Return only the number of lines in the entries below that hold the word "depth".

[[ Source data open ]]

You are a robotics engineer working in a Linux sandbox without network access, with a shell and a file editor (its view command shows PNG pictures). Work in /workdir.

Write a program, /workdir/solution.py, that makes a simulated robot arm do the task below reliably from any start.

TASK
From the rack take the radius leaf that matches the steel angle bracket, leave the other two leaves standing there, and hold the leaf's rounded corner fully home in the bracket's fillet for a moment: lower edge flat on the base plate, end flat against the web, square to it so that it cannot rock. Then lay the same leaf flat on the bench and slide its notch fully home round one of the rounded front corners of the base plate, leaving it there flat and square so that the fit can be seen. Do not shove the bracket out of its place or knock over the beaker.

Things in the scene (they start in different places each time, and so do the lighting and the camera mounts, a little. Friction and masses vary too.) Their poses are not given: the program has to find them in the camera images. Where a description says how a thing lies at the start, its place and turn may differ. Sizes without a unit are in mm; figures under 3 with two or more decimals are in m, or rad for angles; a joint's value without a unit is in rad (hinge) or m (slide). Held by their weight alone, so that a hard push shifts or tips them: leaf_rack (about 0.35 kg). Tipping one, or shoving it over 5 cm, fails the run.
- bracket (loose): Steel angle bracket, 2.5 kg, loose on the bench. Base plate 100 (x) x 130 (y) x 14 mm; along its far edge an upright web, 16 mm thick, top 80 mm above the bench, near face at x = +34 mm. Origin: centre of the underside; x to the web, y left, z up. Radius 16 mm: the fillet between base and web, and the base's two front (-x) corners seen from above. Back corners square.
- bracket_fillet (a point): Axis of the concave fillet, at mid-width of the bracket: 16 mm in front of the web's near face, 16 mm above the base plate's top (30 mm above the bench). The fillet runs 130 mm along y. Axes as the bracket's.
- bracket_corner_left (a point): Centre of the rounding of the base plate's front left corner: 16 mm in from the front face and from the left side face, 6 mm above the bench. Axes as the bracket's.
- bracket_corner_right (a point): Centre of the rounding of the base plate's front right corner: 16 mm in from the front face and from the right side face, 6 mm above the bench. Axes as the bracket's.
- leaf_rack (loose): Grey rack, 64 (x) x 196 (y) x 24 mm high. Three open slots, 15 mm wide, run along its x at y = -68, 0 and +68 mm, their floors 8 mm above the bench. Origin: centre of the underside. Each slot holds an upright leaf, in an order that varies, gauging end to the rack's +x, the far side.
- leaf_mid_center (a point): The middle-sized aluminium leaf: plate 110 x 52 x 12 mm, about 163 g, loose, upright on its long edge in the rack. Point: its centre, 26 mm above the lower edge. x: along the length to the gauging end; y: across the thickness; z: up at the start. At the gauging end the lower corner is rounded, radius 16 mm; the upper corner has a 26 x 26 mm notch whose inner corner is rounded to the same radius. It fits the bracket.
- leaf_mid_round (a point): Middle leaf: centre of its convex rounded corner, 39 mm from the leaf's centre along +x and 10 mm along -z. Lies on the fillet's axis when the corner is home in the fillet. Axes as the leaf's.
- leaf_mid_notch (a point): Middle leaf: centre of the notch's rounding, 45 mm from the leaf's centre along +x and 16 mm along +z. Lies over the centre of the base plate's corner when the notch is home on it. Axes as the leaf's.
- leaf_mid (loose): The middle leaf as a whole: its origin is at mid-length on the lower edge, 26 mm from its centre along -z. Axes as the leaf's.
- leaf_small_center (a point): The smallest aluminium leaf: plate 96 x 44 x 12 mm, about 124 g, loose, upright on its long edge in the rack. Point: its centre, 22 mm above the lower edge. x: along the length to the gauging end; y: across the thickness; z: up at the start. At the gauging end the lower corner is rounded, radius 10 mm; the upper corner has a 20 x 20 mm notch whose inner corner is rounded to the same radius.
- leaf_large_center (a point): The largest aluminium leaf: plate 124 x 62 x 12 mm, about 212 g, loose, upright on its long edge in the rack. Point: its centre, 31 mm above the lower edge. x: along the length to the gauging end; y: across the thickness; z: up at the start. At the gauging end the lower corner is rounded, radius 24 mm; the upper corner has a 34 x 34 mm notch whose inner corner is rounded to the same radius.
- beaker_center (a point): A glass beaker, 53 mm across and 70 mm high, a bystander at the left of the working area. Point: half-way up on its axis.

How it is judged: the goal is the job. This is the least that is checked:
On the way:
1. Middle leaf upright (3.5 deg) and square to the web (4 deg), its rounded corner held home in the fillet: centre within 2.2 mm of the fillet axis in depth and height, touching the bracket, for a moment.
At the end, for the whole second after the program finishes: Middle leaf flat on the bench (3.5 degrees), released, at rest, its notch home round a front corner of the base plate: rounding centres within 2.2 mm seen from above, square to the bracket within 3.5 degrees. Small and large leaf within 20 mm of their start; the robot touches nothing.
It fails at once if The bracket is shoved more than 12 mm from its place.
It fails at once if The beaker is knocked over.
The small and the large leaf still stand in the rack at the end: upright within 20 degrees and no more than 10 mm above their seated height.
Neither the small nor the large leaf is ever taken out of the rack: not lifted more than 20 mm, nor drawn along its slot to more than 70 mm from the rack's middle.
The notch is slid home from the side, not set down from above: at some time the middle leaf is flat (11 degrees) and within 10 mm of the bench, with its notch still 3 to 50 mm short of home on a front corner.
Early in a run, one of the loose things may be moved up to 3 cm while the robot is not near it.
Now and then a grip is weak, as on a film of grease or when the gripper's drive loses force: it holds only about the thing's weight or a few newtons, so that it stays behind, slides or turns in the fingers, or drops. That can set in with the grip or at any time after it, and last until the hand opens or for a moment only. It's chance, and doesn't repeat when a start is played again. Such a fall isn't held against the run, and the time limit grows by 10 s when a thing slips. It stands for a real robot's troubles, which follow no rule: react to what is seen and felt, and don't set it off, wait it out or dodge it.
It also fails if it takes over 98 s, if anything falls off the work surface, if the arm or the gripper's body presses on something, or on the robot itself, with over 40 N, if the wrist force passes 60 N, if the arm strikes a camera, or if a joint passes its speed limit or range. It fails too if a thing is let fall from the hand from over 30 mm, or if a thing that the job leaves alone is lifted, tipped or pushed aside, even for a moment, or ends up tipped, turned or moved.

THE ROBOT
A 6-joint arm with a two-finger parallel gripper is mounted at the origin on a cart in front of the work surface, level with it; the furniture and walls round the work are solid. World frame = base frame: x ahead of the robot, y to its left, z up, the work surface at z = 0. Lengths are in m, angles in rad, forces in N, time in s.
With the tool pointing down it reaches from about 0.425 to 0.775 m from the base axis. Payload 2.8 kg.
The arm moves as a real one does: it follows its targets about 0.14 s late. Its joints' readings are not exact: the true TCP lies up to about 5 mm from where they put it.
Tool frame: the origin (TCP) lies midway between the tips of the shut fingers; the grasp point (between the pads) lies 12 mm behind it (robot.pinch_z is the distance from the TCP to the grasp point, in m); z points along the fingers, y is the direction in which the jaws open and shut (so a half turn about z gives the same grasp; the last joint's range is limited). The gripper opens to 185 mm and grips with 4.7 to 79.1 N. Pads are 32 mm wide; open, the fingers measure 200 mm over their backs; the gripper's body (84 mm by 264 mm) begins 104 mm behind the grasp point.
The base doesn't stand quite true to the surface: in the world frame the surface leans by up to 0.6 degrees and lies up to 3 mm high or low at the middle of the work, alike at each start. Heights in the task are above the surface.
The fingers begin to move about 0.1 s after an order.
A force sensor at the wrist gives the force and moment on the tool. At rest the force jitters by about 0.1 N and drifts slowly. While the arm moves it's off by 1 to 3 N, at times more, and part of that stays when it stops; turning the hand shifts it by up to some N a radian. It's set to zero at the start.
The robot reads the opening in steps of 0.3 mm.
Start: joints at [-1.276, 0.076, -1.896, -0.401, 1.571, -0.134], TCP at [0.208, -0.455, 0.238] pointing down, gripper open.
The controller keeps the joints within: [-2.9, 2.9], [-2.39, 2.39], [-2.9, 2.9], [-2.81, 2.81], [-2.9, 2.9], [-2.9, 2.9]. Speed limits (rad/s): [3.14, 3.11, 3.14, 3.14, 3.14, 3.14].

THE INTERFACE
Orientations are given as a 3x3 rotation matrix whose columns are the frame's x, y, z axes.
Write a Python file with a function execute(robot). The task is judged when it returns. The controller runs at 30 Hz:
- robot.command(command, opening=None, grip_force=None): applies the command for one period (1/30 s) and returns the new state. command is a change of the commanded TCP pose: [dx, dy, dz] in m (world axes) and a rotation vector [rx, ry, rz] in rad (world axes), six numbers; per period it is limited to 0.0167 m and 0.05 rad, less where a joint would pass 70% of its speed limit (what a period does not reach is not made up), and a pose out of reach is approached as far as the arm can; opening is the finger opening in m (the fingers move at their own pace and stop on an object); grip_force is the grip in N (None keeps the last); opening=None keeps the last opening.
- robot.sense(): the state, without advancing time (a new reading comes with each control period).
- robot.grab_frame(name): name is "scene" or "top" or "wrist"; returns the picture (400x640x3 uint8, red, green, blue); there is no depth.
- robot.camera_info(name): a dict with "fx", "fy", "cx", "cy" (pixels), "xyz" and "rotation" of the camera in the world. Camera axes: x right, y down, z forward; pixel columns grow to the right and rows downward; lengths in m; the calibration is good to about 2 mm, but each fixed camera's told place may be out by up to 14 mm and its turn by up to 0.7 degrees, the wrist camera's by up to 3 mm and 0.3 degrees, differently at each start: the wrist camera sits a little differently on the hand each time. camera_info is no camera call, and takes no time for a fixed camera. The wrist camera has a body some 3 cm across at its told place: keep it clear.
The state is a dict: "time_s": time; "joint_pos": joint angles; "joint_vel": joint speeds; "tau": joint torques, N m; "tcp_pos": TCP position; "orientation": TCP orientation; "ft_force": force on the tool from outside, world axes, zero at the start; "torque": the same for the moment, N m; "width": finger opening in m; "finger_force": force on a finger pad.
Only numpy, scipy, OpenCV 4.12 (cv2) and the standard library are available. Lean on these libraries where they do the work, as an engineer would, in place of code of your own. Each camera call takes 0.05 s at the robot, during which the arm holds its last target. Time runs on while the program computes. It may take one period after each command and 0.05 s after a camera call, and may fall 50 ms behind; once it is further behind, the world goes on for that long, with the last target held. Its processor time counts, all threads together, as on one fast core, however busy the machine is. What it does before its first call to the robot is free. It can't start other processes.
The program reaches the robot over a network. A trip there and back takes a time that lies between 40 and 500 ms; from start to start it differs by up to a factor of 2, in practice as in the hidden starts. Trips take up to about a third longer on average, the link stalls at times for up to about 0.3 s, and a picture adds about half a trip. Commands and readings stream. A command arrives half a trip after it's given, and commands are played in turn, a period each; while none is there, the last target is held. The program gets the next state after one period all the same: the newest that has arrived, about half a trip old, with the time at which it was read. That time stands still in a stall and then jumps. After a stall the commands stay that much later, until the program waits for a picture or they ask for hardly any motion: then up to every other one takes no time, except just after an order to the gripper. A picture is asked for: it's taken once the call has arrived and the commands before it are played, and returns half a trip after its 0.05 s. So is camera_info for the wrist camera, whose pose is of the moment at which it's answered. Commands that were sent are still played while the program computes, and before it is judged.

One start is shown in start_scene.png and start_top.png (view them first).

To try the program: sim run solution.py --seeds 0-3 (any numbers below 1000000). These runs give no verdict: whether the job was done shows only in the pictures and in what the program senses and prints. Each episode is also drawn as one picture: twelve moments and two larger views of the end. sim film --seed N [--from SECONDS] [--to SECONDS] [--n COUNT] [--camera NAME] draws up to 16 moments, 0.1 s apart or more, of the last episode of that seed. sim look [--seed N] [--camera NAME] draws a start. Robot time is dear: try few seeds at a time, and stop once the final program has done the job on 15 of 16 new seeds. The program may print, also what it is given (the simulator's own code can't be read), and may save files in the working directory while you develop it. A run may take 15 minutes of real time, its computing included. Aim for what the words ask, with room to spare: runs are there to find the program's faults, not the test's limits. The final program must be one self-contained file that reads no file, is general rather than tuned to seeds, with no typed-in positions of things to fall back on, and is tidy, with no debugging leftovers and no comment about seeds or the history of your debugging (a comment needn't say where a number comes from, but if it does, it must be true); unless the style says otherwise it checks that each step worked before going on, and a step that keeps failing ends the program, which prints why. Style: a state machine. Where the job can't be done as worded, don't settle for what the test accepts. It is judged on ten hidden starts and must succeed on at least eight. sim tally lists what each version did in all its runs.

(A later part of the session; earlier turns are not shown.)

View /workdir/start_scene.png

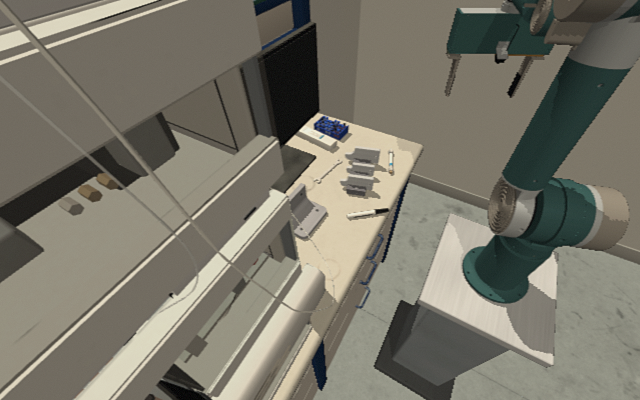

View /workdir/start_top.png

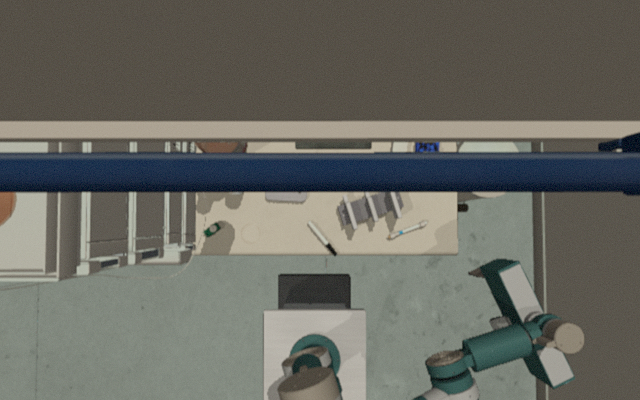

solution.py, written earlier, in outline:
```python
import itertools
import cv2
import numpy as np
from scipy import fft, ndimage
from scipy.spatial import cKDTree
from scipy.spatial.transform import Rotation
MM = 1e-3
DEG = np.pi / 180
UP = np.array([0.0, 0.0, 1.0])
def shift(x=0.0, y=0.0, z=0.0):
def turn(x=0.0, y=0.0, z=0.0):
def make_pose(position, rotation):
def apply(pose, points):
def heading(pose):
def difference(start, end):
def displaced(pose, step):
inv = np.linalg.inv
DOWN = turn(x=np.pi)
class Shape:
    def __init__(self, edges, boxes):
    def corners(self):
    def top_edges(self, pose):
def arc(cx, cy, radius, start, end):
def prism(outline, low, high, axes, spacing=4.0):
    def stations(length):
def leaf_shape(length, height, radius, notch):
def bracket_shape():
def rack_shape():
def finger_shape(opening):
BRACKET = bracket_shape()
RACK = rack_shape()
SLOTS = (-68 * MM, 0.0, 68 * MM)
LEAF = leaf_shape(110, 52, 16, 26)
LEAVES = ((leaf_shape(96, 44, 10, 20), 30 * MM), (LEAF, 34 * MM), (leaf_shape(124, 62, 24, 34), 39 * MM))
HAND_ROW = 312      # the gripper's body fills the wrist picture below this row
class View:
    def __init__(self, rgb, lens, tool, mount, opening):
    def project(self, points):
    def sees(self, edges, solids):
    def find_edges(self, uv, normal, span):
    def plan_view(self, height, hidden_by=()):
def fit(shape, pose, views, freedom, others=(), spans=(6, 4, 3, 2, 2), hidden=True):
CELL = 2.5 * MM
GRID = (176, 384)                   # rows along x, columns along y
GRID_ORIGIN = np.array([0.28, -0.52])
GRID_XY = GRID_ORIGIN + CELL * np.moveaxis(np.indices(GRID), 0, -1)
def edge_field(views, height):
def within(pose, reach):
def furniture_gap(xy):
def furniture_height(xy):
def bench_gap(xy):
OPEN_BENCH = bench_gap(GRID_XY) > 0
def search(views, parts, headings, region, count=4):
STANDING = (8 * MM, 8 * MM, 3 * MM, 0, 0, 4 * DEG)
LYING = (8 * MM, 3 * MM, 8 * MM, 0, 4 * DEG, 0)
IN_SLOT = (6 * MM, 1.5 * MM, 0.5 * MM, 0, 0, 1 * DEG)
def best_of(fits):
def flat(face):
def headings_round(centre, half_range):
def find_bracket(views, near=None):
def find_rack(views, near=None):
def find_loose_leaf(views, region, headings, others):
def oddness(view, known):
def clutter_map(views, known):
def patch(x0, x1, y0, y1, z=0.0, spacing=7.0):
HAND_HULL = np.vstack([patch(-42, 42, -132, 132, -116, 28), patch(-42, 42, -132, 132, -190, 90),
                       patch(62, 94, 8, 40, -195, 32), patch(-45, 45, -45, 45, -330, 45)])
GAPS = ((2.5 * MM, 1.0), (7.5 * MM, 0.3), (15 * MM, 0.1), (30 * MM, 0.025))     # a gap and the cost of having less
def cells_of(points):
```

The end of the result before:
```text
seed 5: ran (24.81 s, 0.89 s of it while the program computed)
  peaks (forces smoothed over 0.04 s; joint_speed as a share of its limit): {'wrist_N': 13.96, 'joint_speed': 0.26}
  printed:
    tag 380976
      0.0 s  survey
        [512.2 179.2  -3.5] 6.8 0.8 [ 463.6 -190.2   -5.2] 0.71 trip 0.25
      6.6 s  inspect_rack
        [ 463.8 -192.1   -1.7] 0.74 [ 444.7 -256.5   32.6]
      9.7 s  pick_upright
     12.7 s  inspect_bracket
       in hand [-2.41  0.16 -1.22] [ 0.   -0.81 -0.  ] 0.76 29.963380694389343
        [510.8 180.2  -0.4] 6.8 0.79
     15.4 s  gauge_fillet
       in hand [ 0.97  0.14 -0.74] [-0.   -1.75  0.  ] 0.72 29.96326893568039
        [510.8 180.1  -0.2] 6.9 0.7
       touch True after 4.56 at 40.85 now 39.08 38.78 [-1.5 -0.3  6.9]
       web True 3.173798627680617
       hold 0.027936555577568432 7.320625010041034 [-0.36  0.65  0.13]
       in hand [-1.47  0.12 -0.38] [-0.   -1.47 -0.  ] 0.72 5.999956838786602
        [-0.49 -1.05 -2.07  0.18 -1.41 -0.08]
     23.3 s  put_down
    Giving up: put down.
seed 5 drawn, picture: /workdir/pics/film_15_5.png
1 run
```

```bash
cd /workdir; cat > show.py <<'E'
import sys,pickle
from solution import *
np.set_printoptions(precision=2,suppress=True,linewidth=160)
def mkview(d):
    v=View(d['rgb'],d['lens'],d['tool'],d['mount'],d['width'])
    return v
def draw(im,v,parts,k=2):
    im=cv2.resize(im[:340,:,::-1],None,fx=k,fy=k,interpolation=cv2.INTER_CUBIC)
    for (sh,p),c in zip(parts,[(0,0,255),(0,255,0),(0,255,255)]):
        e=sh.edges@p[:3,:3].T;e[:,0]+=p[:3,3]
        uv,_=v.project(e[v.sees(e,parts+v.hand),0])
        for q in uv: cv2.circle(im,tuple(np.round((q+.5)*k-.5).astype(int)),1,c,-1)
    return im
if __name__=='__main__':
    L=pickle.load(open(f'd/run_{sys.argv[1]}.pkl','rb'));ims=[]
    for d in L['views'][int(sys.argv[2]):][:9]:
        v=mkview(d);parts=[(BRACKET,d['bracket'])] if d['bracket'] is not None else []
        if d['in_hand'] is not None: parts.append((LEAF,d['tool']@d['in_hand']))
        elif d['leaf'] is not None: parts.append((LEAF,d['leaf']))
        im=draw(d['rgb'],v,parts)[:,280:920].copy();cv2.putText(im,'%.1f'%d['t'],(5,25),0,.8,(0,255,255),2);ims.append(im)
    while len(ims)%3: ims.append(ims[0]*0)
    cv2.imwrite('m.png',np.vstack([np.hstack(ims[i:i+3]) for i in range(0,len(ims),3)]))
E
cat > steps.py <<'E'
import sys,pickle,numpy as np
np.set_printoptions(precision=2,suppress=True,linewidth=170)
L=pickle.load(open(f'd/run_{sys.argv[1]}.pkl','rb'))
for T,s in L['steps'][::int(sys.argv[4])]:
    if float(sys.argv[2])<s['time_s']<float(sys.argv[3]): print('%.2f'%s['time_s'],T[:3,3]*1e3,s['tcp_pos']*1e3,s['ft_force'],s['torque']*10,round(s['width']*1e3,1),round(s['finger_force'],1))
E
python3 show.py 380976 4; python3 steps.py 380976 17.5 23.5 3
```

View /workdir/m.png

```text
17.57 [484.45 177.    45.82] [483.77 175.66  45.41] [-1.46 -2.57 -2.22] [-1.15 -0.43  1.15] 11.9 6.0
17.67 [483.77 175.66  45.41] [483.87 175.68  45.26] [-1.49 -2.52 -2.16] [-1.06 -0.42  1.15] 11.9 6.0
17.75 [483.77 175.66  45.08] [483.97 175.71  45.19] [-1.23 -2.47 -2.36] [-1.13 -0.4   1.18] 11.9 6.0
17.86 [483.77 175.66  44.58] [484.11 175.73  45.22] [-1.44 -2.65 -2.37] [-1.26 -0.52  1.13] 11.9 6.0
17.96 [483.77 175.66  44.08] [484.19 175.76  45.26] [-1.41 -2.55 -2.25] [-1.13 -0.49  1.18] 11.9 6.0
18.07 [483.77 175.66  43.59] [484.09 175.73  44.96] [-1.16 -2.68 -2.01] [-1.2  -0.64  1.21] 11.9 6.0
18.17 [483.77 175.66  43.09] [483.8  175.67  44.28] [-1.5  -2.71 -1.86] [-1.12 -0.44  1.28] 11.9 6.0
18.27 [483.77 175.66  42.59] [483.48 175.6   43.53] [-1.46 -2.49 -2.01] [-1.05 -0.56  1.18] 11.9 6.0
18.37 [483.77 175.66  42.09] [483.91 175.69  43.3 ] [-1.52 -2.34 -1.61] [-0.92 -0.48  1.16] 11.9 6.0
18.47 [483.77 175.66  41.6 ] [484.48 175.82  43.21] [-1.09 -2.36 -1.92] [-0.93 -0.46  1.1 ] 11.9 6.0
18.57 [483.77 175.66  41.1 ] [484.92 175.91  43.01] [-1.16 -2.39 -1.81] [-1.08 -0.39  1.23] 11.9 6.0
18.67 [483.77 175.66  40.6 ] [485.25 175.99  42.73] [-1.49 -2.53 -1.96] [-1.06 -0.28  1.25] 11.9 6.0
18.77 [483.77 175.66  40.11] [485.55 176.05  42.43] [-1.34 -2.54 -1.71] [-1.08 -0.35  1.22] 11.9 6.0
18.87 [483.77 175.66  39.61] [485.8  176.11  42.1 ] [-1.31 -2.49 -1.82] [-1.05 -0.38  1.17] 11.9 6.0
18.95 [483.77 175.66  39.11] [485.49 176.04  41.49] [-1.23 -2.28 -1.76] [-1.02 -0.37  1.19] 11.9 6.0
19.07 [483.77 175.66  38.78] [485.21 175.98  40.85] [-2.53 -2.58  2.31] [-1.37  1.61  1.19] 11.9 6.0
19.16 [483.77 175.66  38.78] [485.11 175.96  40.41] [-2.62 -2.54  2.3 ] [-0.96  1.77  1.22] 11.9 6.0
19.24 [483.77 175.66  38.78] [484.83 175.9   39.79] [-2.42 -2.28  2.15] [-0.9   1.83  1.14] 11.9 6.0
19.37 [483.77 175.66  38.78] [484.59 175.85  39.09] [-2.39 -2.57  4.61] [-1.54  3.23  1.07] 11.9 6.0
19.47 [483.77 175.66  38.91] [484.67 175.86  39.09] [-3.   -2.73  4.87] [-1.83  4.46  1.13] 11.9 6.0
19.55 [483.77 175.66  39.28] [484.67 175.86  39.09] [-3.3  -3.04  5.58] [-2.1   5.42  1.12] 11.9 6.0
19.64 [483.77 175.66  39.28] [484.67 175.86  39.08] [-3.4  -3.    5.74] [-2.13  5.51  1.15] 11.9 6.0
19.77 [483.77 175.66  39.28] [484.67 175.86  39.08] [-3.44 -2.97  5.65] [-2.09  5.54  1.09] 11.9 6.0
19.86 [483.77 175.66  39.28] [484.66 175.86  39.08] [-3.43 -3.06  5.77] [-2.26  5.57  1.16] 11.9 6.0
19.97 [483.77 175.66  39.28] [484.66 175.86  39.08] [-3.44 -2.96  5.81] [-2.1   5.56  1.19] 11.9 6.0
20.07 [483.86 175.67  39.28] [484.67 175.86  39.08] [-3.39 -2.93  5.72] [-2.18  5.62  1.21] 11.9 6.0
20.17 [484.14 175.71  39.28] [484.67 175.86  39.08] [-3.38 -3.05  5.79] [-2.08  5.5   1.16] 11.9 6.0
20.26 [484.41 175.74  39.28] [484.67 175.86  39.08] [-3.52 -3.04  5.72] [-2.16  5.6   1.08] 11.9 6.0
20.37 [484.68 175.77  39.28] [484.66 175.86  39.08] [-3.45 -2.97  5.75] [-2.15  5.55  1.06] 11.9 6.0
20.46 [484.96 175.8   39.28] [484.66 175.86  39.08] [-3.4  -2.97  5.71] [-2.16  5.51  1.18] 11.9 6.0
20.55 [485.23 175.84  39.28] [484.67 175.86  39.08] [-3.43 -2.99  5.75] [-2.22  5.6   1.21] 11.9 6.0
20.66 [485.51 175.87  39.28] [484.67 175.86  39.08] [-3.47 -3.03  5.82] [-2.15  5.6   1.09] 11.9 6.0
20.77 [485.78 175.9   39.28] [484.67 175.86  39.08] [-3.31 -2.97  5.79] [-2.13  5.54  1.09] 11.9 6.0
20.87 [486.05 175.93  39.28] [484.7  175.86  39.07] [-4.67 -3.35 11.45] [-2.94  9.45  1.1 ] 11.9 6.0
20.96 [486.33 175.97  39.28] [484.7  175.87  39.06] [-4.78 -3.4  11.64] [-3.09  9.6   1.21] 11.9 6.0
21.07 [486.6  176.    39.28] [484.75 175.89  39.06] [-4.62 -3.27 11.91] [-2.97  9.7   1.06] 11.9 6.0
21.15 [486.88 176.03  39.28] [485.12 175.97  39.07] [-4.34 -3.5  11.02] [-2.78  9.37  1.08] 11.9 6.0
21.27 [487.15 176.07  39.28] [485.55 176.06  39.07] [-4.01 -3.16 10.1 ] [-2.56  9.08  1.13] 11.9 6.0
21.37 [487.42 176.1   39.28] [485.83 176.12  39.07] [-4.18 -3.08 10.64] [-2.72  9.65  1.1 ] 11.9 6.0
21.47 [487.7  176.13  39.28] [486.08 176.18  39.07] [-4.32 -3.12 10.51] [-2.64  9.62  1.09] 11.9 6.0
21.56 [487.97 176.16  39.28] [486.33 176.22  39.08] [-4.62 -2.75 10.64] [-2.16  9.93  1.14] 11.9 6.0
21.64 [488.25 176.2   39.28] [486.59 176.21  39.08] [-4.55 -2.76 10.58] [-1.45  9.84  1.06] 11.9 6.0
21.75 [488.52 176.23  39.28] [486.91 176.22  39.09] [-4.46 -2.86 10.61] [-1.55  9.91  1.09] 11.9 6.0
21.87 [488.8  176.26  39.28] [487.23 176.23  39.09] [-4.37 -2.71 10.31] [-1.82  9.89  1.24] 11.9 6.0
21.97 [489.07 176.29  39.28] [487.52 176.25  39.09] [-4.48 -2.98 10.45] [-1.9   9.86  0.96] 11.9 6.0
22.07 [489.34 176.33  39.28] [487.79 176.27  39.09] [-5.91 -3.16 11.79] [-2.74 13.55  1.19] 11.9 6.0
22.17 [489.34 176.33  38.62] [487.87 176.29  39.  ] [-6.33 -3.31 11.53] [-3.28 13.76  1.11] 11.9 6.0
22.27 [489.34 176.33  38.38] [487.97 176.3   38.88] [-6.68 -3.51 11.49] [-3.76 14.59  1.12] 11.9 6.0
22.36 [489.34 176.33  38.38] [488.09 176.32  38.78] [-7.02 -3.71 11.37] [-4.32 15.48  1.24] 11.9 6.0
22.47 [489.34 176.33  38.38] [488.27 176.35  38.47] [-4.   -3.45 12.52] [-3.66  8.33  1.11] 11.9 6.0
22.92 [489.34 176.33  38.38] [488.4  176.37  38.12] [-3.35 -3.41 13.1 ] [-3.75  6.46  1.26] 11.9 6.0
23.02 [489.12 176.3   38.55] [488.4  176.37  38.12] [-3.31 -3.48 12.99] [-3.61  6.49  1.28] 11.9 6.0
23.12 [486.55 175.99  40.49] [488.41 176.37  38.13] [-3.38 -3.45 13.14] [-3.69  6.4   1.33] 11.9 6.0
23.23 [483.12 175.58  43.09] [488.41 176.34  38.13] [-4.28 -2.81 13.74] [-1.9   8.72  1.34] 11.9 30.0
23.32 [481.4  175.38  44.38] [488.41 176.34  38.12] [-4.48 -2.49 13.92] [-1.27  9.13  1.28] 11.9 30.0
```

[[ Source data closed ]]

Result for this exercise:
2